We schrijven de zomer van 1982 en het is heet, bloedheet, in Sevilla.

In Groep F van de Mundial neemt Brazilië het in het Estadio Ramón Sánchez Pizjuán op tegen Nieuw-Zeeland, Schotland en de Sovjet-Unie. Als 13-jarig voetbalgek knaapje luister ik gefascineerd naar het commentaar van Evert ten Napel. Zijn stem vormt de perfecte begeleiding bij het sambavoetbal van de Brazilianen — “the best Brazilian team never to win a World Cup”.

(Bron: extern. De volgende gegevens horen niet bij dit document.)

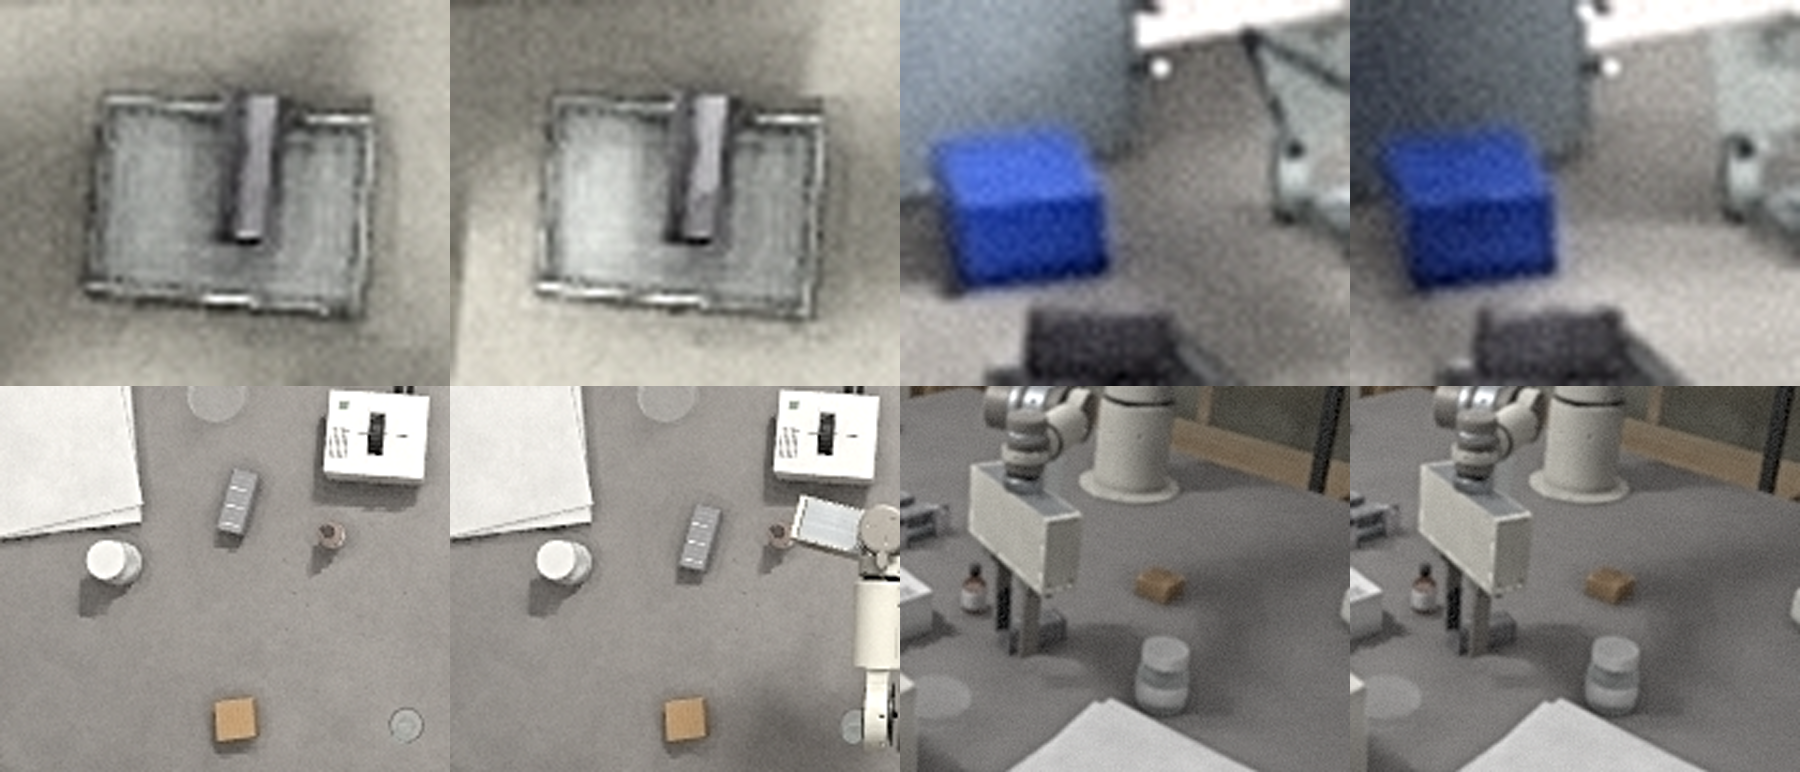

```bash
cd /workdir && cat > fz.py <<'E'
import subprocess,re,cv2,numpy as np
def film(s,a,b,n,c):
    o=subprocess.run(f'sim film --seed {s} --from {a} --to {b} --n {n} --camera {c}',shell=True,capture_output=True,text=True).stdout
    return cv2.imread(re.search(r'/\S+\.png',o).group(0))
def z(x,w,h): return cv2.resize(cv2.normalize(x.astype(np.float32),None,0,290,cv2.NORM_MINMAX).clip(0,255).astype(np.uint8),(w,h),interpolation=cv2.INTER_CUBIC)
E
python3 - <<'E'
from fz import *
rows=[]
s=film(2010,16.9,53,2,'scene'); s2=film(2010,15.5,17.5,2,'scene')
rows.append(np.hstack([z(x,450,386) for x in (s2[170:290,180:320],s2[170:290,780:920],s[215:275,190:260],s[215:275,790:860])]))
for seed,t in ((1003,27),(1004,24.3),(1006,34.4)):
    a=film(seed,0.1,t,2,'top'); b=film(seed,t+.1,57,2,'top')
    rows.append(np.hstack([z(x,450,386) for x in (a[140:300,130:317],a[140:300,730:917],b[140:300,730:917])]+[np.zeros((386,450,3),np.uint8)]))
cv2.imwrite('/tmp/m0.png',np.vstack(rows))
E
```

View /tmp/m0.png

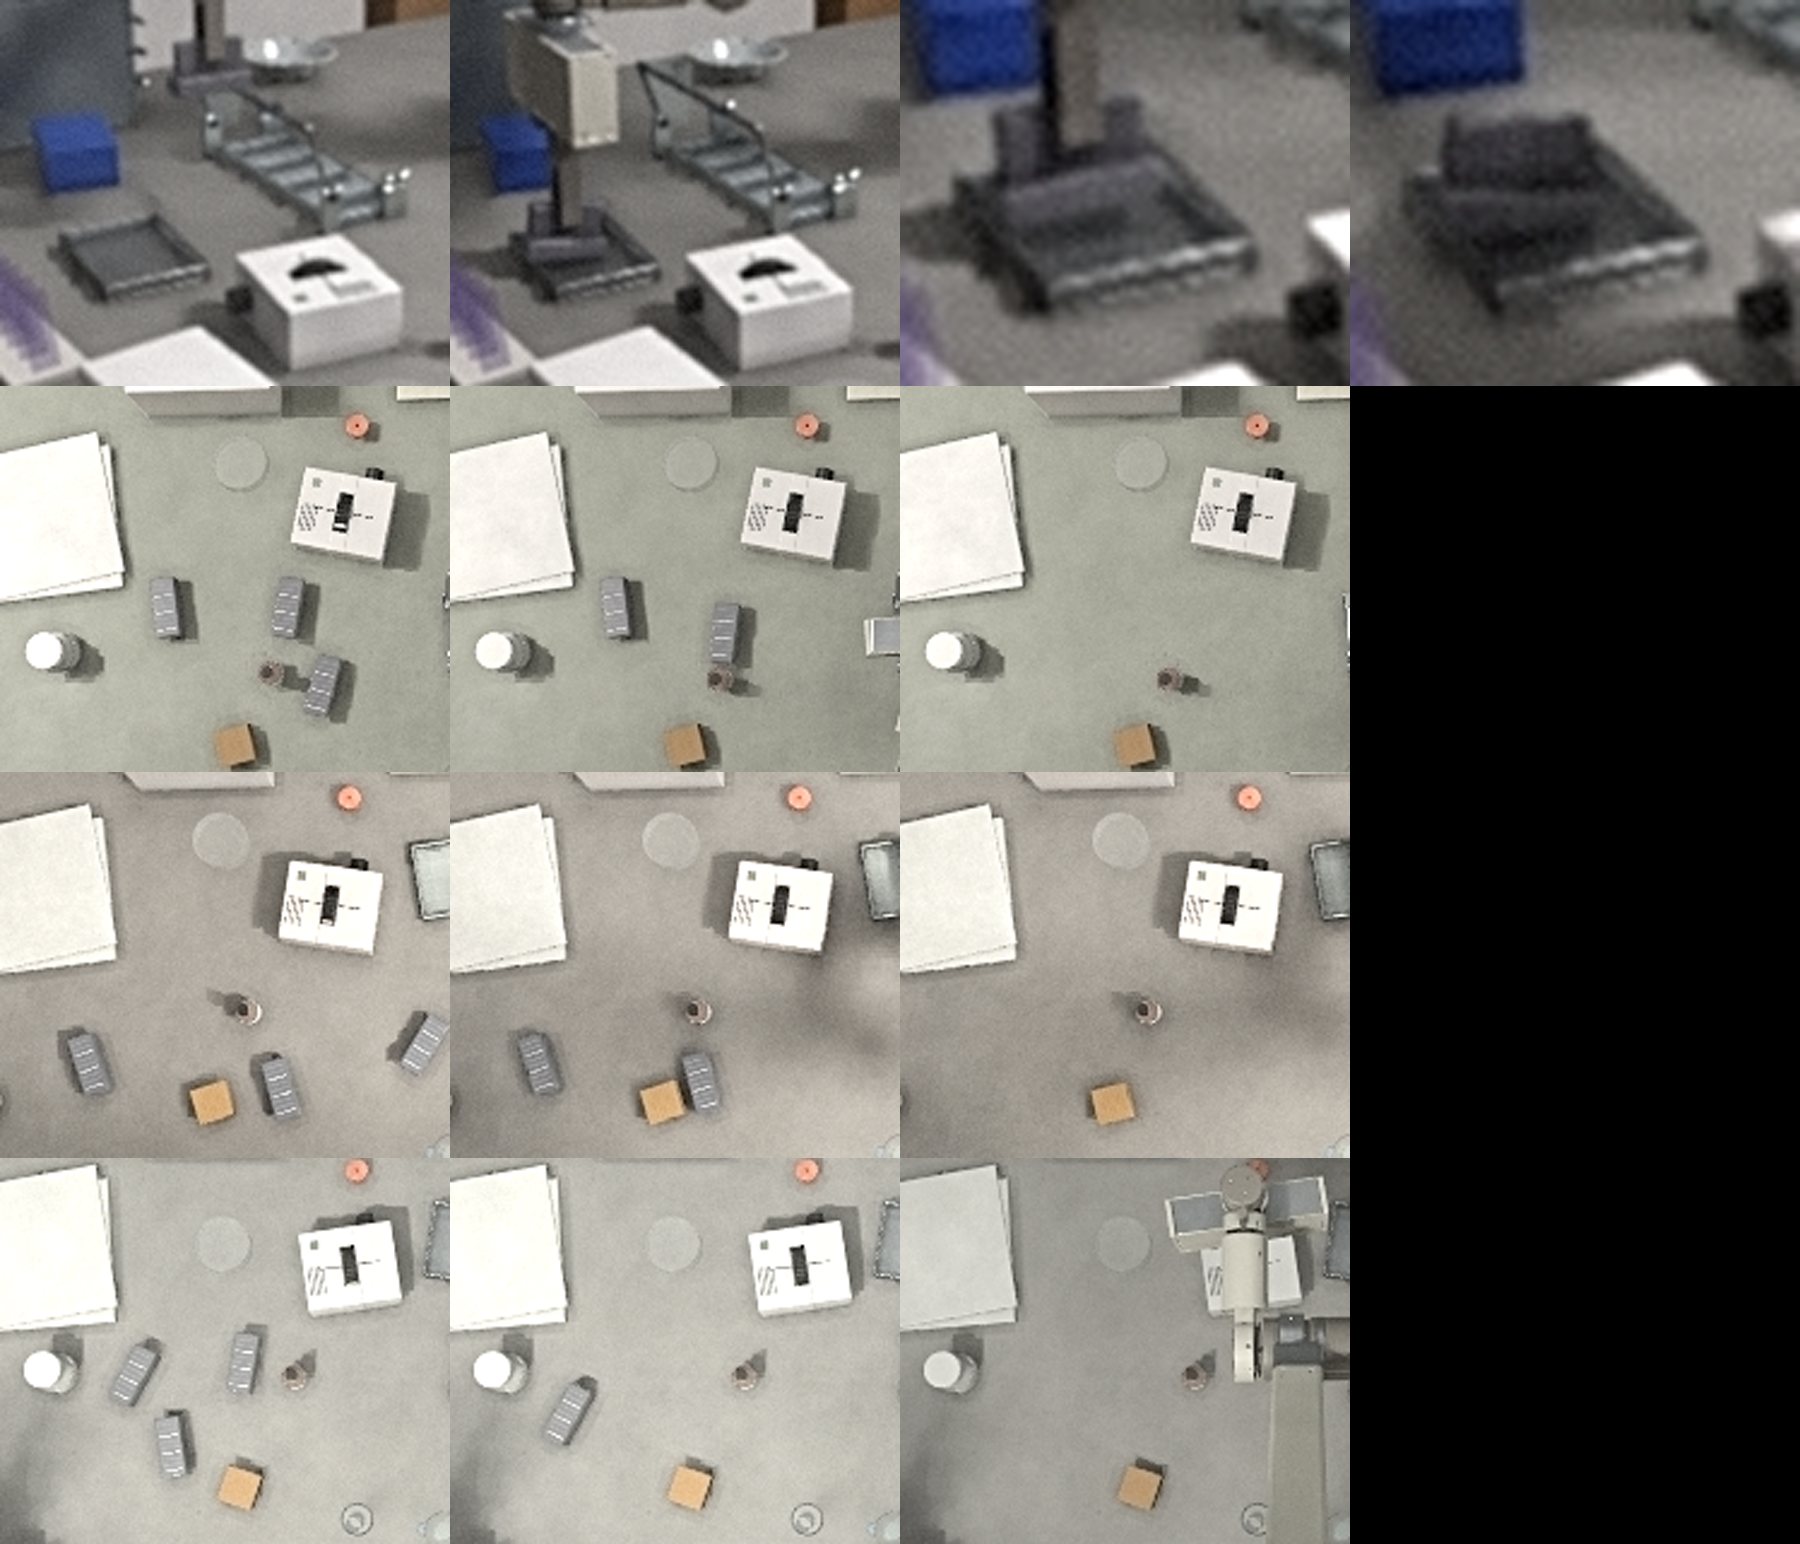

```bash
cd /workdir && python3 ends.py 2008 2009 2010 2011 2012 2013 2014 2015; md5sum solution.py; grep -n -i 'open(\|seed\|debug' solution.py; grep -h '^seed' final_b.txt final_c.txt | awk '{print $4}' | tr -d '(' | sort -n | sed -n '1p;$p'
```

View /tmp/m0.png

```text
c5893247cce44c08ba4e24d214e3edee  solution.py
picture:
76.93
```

Alleen al de manier waarop hij naam “Eder” uitspreekt bijvoorbeeld, sluit perfect aan bij de curve die de vleugelspeler in zijn voorzetten weet te leggen. Als iemand als Evert ten Napel spits Serginho een houten Klaas noemt, heb je het gevoel dat het om een compliment gaat. Wanneer de Schotten 1–0 voorkomen, klinkt in zijn stem zowel ongeloof als hoop op een mirakel. Hij spreekt met even veel bewondering over de 10.000 per definitie altijd dronken Kiwi’s in de tribune als voor de vergeefse strijd van hun Nieuw-Zeeland tegen de Goddelijke Kanaries.

Evert ten Napel

Hij spreekt de namen van de Sovjets uit op het ritme van de goed geoliede machine die ze zijn. In 1978 zag ik redelijk veel van het WK in Argentinië, maar buiten wat opvallende wedstrijdfeiten (afgekeurd doelpunt op corner in laatste minuut tussen Brazilië en Zweden, een ploeg die shirts was vergeten — Frankrijk v Hongarije?, een pegel van Arie Haan tegen Italië, die 6–0 van Argentinië tegen Peru, en Kempes, de goddelijke Mario Kempes met de lange manen) was me toch niet zo heel veel bijgebleven, buiten het doelpunt van Archie Gemmill tegen de Kezen dan natuurlijk. 1982 is qua voetbalcommentaar mijn eerste echte beleving. En Evert ten Napel was toen mijn held. Samen met de betreurde Jan Wauters en Rik De Saedeleer natuurlijk. Zij koppelden een geweldige kennis van het spel aan bij momenten poëtisch commentaar.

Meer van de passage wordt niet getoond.